Только сублимация сопротивляется смерти. Прекрасный объект, способный увлечь нас в свой мир, кажется нам более достойным того, чтобы к нему привязаться, чем какая угодно возлюбленная или ненавистная причина травмы или огорчения. Депрессия признает этот объект и приспосабливается жить в нем и для него, однако такое принятие возвышенного уже не является либидинальным. Она уже отсоединена, отделена, она уже включила в себя следы смерти, означенной как беззаботность, развлечение, легкость. Красота — это художественная проделка, она лишь воображаема.
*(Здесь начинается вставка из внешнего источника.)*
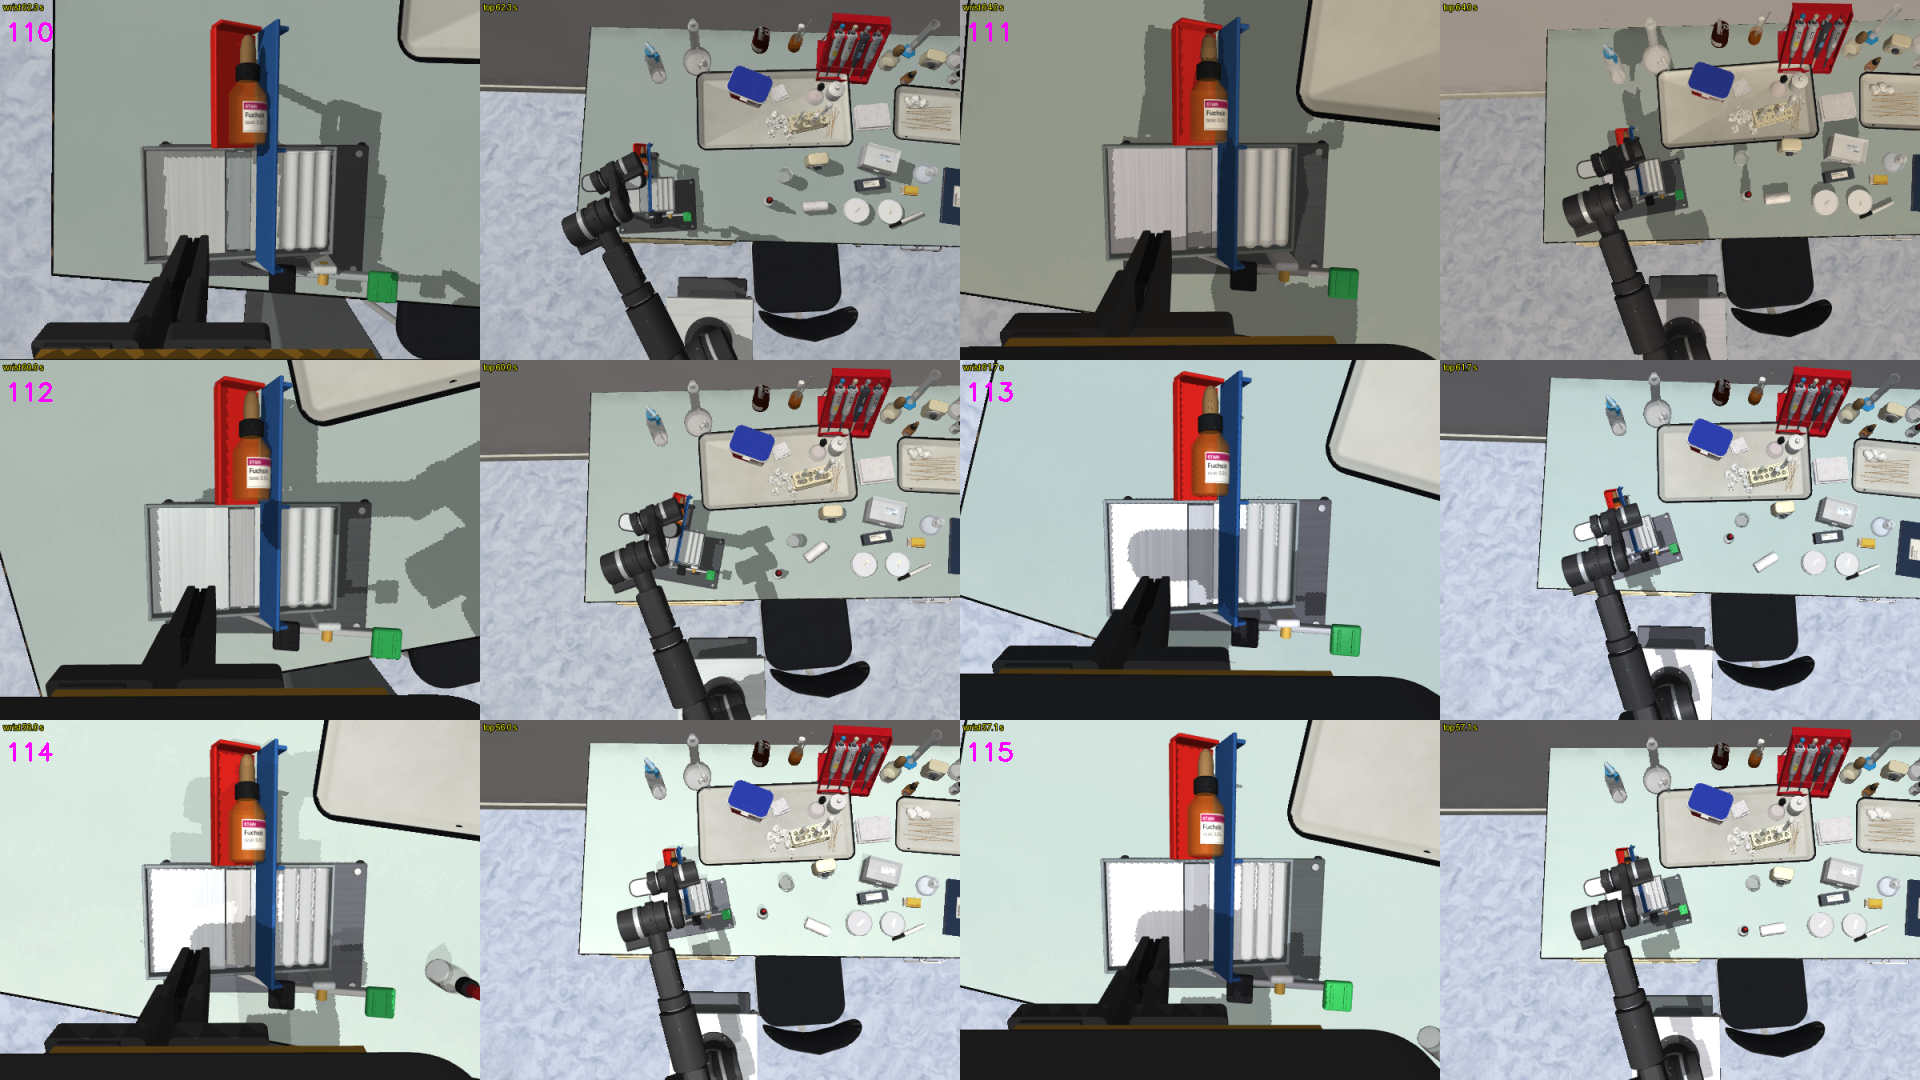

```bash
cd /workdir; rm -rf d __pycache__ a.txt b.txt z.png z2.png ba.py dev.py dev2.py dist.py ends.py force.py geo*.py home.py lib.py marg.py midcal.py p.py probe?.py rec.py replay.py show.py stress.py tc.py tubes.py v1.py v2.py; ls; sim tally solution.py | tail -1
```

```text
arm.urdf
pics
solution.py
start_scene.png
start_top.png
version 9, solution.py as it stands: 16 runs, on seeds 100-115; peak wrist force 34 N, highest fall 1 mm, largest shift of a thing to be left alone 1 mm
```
Может ли воображаемое быть аллегорическим?Существует особая экономия того воображаемого дискурса, что производился — в конститутивной близости с депрессией — внутри западной традиции (наследницы греко-латинской античности, иудаизма и христианства) одновременно с необходимым смещением депрессии к возможному смыслу. Подобно соединительной черте, проведенной между Вещью и Смыслом, неименуемым и размножением знаков, немым аффектом и идеальностью, коя обозначает его и его превосходит, воображаемое не является ни объективным описанием, кульминация которого обнаруживалась бы в науке, ни теологическим идеализмом, который будет довольствоваться достижением символического единства потустороннего мира. Опыт именуемой меланхолии открывает пространство по необходимости гетерогенной субъективности, разрываемой двумя друг друга полагающими и в равной мере присутствующими полюсами непрозрачности и идеала. Непрозрачность вещей, как и непрозрачность тела, которое было покинуто значением, т. е. депрессивного тела, готового к самоубийству, переводится в смысл произведения, которое утверждается в качестве абсолютного и одновременно поврежденного, неприемлемого, неспособного, нуждающегося в переделке. Тогда неизбежной оказывается возвышенная алхимия знаков: музыкальное сочленение означающих, полифония лексем, деартикуляция лексических, синтаксических, нарративных единиц… — и эта алхимия непосредственно воспринимается в качестве психической метаморфозы говорящего существа, зажатого между бессмыслицей и смыслом, Сатаной и Богом, Падением и Воскрешением.